English (17)  Galician (1)  All languages (18)
Showing 1-5 of 17 (next | show all)
As a rollicking science fiction tale, this book may leave the reader scratching their head. It is more a series of interrelated short stories and vignettes given from the viewpoint of creatures stretching back in time from the first tiny mammals to survive the impact which took out the dinosaurs, to the present, to the distant future when our planet is trashed and our sun has expanded to re-absorb the Earth.

What this story -does- do more clearly than all the snoozer science textbooks we were forced to read in high school and college is take the various critical turning points of evolution, when some new adaptation or trait emerged to help our species evolve into the species we know of as homo sapiens today. And each of those vignettes is interesting, fully explained, and will leave the lay-reader with a thorough understanding of how we ended up where we are today.

And then Baxter journeys into our future...

With the same thoroughness, Baxter takes us through various plausibilities, extrapolating the choices we are making as a species today to ignore environmental degradation, civil unrest, aggression, and carries our species forward into the distant future, building upon the framework he built in the first half of the book to get us where we are evolutionarily speaking today, to show us where we are headed in the future ... and it is not pretty.

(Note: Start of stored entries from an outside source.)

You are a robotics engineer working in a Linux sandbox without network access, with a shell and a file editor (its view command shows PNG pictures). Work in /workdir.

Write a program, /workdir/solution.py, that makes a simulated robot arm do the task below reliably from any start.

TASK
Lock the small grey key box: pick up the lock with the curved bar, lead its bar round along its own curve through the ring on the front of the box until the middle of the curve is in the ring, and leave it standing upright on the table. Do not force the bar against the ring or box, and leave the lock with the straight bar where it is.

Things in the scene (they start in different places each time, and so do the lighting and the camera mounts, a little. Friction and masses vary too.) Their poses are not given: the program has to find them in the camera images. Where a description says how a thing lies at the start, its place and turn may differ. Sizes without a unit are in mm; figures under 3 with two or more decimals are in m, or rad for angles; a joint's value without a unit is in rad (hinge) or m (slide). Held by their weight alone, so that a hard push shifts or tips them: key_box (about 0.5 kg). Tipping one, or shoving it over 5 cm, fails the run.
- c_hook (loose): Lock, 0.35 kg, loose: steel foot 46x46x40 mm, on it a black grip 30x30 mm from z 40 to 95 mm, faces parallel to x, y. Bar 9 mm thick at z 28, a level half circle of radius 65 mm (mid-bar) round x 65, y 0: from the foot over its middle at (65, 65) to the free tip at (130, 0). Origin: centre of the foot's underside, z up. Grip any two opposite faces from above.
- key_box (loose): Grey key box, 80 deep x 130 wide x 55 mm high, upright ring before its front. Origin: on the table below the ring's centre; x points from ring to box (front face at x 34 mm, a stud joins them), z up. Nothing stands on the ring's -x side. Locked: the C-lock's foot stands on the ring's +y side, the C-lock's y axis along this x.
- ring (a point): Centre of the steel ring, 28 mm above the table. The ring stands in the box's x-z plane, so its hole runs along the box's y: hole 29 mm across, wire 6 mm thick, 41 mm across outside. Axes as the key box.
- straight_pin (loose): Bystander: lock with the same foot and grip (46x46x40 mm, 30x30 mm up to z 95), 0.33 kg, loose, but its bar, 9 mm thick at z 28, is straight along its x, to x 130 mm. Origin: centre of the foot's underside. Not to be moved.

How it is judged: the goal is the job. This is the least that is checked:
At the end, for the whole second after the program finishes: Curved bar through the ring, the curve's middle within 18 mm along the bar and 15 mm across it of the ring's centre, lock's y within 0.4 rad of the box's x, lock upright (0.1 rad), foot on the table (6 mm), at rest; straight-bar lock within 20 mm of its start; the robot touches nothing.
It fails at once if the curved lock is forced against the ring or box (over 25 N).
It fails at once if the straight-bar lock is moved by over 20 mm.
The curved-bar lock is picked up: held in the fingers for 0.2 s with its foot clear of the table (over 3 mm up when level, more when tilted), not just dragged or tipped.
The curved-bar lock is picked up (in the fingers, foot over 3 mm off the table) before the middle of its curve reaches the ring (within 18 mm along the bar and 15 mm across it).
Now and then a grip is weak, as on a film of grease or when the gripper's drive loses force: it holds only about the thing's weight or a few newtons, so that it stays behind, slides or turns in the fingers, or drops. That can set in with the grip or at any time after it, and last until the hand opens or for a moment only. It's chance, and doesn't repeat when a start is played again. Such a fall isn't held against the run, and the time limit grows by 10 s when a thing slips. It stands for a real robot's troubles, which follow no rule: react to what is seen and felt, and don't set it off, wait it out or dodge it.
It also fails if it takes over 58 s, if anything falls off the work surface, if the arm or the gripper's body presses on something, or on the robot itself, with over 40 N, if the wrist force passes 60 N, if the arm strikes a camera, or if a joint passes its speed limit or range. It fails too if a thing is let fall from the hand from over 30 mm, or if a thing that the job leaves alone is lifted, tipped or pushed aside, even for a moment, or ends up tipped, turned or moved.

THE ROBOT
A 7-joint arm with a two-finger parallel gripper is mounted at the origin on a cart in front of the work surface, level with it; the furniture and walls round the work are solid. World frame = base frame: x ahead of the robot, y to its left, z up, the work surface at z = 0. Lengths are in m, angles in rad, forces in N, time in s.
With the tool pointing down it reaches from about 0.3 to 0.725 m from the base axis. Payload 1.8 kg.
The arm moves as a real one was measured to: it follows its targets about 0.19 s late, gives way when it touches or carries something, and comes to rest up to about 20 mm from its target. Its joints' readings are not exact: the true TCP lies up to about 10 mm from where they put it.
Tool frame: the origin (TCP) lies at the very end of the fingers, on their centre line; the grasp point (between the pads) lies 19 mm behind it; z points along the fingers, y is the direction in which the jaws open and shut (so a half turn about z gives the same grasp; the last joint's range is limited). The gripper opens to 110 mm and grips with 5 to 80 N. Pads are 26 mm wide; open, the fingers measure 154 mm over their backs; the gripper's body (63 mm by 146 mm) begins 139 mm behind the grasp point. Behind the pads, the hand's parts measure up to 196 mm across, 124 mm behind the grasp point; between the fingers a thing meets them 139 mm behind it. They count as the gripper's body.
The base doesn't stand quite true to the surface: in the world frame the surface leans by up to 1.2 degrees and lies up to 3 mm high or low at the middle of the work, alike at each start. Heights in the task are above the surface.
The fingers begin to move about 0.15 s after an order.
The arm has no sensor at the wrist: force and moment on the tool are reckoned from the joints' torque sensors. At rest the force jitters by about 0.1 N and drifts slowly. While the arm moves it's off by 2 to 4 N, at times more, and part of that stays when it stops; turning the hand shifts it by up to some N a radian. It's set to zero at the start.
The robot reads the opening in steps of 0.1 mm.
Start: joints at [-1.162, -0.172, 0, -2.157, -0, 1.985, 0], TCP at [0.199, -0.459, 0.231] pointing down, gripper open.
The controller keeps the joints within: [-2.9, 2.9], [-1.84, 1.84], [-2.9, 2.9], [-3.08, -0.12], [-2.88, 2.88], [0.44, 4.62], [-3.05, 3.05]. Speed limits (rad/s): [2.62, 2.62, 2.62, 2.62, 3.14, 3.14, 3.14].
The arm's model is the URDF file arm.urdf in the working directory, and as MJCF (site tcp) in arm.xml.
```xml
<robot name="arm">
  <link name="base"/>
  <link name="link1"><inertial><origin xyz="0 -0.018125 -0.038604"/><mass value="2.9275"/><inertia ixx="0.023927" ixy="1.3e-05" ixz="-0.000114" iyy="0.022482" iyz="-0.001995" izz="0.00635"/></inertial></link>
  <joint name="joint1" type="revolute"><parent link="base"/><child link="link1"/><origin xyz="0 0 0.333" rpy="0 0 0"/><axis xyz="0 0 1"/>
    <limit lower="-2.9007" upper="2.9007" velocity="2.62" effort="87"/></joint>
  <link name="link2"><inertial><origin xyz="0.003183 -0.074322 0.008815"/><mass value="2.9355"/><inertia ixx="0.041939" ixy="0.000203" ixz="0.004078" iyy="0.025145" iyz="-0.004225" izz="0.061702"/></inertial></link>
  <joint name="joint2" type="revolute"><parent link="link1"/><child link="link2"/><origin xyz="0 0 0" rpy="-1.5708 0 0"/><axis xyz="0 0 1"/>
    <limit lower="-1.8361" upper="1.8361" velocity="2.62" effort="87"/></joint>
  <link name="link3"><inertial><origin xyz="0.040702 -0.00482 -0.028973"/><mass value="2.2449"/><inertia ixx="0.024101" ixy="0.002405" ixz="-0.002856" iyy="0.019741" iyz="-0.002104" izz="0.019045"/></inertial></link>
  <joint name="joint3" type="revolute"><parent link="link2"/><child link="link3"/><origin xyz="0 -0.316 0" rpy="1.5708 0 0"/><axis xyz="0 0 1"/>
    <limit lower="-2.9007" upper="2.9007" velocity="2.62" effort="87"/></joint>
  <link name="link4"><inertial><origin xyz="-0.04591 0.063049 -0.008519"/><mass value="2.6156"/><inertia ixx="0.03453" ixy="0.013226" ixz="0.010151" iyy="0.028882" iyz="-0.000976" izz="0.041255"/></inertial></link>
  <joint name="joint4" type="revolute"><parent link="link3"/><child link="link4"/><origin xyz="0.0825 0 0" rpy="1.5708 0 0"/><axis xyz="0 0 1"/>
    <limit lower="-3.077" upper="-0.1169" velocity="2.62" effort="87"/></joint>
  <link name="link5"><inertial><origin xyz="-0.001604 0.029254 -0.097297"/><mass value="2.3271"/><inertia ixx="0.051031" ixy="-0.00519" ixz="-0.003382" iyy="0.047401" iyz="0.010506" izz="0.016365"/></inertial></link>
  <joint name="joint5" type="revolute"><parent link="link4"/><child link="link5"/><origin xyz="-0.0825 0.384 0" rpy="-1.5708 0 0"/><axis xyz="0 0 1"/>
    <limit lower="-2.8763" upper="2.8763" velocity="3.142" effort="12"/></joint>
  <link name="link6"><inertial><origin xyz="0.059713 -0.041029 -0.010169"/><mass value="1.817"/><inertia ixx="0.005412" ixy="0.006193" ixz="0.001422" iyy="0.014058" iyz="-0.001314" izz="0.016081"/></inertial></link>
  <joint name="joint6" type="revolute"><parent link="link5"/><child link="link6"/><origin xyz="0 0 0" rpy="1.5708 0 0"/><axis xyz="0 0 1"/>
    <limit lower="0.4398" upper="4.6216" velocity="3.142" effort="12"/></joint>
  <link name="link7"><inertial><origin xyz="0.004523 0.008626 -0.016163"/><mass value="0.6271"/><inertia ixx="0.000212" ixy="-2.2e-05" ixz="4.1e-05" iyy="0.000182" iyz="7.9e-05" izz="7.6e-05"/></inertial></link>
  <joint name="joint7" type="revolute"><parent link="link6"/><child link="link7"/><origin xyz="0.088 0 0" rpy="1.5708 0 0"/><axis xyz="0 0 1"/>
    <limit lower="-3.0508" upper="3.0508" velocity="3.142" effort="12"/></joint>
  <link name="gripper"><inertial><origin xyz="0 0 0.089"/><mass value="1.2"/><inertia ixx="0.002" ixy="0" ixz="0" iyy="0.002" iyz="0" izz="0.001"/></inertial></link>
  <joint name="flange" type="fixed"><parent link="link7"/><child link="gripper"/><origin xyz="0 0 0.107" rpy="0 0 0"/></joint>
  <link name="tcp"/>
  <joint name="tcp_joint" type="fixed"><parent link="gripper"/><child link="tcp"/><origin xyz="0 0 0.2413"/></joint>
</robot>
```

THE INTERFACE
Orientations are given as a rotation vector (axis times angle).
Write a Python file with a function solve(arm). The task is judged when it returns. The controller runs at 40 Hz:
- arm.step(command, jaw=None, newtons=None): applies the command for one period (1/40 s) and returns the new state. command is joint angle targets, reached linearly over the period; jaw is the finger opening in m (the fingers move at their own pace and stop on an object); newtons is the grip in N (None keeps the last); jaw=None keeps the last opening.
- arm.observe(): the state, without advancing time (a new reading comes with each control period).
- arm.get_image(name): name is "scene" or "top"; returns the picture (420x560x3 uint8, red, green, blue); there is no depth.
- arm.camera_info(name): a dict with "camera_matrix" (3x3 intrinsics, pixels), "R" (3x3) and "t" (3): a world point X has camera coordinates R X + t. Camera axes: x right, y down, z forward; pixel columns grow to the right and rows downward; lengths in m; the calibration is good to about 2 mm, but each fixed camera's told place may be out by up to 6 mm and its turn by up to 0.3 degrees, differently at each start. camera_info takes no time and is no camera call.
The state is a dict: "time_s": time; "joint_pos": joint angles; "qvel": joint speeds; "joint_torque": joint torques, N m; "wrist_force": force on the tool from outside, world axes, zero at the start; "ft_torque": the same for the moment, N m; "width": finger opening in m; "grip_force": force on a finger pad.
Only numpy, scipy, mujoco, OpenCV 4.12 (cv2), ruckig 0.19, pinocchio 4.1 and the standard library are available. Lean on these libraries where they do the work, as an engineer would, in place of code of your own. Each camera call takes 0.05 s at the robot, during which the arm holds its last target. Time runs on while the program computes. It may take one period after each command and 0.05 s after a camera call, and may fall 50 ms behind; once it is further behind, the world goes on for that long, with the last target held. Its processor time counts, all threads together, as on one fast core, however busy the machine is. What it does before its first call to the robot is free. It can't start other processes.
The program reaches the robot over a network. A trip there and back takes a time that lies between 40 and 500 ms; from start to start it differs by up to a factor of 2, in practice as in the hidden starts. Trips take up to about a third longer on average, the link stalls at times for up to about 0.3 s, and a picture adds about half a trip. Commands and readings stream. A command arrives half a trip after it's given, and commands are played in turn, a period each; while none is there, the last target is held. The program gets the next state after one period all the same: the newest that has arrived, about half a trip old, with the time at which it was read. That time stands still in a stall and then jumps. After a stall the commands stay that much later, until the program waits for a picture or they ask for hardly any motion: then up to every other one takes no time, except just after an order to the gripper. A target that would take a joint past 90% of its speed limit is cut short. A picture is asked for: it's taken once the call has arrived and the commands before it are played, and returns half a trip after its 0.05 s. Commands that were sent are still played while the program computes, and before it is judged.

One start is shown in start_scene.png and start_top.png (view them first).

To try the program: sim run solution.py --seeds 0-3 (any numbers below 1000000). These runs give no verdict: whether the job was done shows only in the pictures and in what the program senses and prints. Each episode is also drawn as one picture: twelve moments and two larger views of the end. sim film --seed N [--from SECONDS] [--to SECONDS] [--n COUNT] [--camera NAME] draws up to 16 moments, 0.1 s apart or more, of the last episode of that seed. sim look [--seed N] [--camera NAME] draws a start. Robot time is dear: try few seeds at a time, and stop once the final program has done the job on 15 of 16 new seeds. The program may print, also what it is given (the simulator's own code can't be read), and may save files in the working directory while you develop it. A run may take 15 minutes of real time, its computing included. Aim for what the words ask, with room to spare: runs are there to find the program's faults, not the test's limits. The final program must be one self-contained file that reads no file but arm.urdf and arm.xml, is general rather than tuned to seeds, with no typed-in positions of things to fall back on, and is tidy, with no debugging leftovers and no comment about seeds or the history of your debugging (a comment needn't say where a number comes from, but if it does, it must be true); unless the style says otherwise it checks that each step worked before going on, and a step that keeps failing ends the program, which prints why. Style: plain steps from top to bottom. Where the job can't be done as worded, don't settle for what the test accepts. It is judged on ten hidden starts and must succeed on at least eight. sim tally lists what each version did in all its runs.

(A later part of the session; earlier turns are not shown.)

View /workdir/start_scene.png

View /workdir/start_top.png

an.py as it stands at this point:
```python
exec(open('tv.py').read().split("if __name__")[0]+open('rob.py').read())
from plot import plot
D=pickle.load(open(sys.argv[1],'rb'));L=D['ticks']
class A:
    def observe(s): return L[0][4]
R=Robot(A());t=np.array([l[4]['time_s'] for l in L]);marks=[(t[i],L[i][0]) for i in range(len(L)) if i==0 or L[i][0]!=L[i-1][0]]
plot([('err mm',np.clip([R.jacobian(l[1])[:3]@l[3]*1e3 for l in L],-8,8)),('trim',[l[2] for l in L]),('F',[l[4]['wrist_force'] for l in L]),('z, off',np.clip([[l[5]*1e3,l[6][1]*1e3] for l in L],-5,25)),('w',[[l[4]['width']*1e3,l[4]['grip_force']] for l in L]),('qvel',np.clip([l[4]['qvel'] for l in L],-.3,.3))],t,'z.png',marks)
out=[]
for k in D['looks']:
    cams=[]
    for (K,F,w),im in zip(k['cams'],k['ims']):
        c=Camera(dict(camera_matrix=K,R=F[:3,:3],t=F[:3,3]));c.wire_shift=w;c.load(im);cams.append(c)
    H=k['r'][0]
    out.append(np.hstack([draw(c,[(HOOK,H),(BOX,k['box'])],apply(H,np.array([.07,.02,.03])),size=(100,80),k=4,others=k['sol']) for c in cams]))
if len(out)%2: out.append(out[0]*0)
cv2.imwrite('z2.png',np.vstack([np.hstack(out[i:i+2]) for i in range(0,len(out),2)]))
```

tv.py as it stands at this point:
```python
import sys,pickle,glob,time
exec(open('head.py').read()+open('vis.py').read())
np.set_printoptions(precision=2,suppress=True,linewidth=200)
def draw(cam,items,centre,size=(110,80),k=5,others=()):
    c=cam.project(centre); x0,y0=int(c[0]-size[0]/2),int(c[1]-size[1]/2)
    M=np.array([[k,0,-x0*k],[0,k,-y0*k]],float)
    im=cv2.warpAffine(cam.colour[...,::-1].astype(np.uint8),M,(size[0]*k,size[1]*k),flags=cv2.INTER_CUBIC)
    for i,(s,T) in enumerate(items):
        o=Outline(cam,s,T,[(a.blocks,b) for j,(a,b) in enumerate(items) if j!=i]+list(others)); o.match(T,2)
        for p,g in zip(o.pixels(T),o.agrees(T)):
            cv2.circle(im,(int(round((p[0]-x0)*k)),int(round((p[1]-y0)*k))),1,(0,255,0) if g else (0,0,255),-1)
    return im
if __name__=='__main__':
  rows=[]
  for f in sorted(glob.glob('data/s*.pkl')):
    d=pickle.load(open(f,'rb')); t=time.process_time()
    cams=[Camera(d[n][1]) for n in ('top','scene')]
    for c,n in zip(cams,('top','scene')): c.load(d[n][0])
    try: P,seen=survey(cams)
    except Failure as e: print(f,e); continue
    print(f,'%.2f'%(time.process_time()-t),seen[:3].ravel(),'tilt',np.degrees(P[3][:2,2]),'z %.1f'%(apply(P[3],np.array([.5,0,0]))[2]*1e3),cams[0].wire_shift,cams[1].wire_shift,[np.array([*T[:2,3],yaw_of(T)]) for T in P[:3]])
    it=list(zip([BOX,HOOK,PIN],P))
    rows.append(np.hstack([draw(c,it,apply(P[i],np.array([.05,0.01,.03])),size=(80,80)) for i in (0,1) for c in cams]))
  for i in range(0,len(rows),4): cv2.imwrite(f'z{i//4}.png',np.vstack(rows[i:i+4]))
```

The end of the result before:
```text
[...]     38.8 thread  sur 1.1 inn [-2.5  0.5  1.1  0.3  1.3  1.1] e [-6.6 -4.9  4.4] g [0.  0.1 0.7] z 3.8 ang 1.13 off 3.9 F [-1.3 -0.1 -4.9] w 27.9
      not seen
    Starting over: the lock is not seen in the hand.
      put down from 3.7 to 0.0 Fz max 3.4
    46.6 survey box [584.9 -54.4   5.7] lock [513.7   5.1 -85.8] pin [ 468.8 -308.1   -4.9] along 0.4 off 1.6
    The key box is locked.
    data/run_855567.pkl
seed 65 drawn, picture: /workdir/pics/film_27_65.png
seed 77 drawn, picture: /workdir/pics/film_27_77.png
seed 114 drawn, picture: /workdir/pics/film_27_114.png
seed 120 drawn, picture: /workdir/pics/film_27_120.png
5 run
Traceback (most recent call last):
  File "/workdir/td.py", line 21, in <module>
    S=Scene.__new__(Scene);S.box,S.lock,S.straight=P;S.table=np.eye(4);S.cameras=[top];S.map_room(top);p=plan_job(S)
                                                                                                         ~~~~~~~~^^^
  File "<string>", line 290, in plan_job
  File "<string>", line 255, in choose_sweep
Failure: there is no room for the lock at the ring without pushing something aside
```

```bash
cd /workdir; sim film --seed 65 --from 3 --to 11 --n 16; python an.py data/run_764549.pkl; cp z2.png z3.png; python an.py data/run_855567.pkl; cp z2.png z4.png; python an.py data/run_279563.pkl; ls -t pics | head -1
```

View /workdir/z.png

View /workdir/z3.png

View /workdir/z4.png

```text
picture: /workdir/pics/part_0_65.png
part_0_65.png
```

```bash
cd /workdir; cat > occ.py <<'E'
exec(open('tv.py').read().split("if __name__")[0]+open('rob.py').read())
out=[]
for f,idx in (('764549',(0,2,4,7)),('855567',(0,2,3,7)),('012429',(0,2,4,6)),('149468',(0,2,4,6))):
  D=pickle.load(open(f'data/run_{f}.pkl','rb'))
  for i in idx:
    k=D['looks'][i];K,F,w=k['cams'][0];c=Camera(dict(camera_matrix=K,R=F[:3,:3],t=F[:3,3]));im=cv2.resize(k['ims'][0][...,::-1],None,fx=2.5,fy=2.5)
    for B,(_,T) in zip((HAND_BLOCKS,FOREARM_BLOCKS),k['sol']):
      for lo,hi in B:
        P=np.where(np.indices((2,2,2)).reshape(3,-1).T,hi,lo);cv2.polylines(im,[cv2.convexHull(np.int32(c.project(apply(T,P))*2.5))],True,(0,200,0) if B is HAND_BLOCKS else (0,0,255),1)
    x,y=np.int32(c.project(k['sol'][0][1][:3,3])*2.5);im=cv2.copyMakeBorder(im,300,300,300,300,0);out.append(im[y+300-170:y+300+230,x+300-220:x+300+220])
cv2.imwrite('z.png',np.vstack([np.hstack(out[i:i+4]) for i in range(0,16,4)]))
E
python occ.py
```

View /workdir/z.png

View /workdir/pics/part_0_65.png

This book stayed with me for a long time after I read it. We're all screwed!!!

4 Evolutionary Monkeys ( )
  Anna_Erishkigal | Mar 29, 2014 |
99.9% of all species that have ever existed are now extinct. What if anything makes us special? And what does the future hold for us a species?

This novel tackles those questions in an ambitious 600+ collection of chronological vignettes. These cover the proto-simian creature Purgatorius, early primates like notharctus, hominids such as australopithecines & Homo erectus, Neanderthals, modern day humans, and imagined future possibilities for our kind. There's plenty of scientific exposition and speculation to mull over on the long journey. (Also generous amounts of sex and violence, but I suppose that's par for the course.)

PS: I found the description of the Cretaceous-Tertiary extinction (the one that got the dinosaurs) to be particularly riveting. Several theories exist regarding the cause, but Baxter goes with the most popular scenario: asteroid impact. Those who like apocalyptic fiction should particularly enjoy this chapter. ( )
  saturnloft | Aug 23, 2013 |
In a word, depressing. Baxter evidently has no faith in life of any kind, as he depicts all sentient beings as immediately impacting their environment in the most destructive manner possible. He doesn´t consider that there were ever communities (human or otherwise) that were able to exist sustainably with the environment. Or maybe he just ignores them since they don´t fit into his altogether pessimistic worldview. The encounters with predator after predator became absurd after awhile, and were tiresome before that. There was one episode spanning about 3 pages where a post-human escaped her homicidal "cousins" in the trees, ran into a giant rat-beast on the forest floor, and escaped into the tree-tops only to be plucked by a giant finch. I get the point Mr. Baxter: animal existence is perilous.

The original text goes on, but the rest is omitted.